Deer ticks may carry Lyme disease, so the health unit is collecting them for study. (Victoria Arocho/Associated Press)

An increase in the number of deer ticks in Northwestern Ontario, which can cause Lyme disease, has prompted the Thunder Bay District Health Unit to spend more time on that problem and less on trapping mosquitoes.

Entomologist Ken Deacon says the risk of West Nile virus, carried by mosquitoes, is very low this year.

So, starting Tuesday, the health unit is putting more resources into collecting and studying deer ticks, also called the black-legged tick.
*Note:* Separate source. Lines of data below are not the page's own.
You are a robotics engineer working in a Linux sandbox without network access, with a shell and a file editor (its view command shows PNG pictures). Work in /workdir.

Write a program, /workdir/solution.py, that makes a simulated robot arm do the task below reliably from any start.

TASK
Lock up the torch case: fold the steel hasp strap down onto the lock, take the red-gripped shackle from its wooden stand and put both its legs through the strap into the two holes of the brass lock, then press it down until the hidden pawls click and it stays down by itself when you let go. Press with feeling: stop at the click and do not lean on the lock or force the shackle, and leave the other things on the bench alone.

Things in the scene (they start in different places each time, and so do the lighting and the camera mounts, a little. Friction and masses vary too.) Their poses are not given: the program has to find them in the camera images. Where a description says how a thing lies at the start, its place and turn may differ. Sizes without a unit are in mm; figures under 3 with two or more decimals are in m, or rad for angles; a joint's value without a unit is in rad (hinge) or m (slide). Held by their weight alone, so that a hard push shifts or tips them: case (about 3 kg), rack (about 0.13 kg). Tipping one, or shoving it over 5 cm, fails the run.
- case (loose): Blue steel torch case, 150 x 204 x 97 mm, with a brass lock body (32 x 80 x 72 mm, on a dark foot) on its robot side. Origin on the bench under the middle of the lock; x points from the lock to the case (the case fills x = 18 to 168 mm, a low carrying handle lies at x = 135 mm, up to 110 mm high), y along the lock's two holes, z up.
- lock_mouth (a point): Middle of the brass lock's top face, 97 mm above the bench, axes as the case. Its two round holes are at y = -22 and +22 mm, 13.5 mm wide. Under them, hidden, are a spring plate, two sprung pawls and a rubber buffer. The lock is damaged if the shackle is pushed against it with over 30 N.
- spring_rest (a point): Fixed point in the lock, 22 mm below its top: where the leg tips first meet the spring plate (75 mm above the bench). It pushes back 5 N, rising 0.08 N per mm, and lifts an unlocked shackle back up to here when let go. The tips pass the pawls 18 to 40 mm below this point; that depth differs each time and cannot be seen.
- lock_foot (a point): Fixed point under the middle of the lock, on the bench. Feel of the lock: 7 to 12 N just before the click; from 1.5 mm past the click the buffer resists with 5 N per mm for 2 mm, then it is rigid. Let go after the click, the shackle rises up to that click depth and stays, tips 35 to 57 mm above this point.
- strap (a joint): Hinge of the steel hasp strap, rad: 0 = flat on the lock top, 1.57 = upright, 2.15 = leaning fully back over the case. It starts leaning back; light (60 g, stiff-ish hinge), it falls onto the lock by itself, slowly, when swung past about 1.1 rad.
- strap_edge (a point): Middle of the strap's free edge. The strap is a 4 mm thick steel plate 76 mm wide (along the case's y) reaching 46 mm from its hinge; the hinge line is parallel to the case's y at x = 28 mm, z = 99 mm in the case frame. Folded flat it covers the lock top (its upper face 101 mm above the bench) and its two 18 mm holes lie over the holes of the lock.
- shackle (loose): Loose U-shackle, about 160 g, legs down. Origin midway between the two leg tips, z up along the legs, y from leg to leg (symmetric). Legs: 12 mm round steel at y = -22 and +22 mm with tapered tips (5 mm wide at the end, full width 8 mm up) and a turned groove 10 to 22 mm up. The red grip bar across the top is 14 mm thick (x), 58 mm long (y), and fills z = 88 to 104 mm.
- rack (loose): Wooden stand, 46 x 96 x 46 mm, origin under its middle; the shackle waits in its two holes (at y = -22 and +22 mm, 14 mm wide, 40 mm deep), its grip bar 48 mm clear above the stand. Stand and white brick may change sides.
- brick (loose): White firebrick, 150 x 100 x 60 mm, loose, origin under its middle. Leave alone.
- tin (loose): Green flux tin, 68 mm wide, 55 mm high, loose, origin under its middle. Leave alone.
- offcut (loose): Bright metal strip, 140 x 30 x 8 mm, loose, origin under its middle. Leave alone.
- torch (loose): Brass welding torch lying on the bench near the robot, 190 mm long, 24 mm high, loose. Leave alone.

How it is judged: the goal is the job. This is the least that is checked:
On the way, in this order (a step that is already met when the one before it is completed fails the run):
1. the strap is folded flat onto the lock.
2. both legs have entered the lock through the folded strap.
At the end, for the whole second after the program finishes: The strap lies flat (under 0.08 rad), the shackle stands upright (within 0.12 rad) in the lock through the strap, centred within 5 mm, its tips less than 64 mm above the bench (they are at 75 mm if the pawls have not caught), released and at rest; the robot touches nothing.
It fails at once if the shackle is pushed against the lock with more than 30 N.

"The trend for the previous years has been from almost no ticks in 2005 to over a thousand ticks last year. I mean, we're over 500 ticks now, and we've got the rest of the summer to go," Deacon said. 

In spite of the many ticks being caught for study, the prevalence of Lyme disease — the illness carried by some deer ticks — remains low in the Thunder Bay district, he said.

Deacon says the crew uses something very basic to collect the ticks, but it works.

"It may sound really funny, but we drag a sheet of diaper flannel behind us on a road through the bush. But the nice thing about it is it's white, and it's really easy, and the ticks grab onto it, they really do," he said.

"This is something that's done elsewhere in Canada, particularly in Ontario, [but] this is the first time we've tried it here."

Up until this year, Deacon said, the health unit only collected ticks that were brought to it by the public.

Deacon said they've cut back to 12 mosquito traps from 19, and the ones they are eliminating are further away from the city.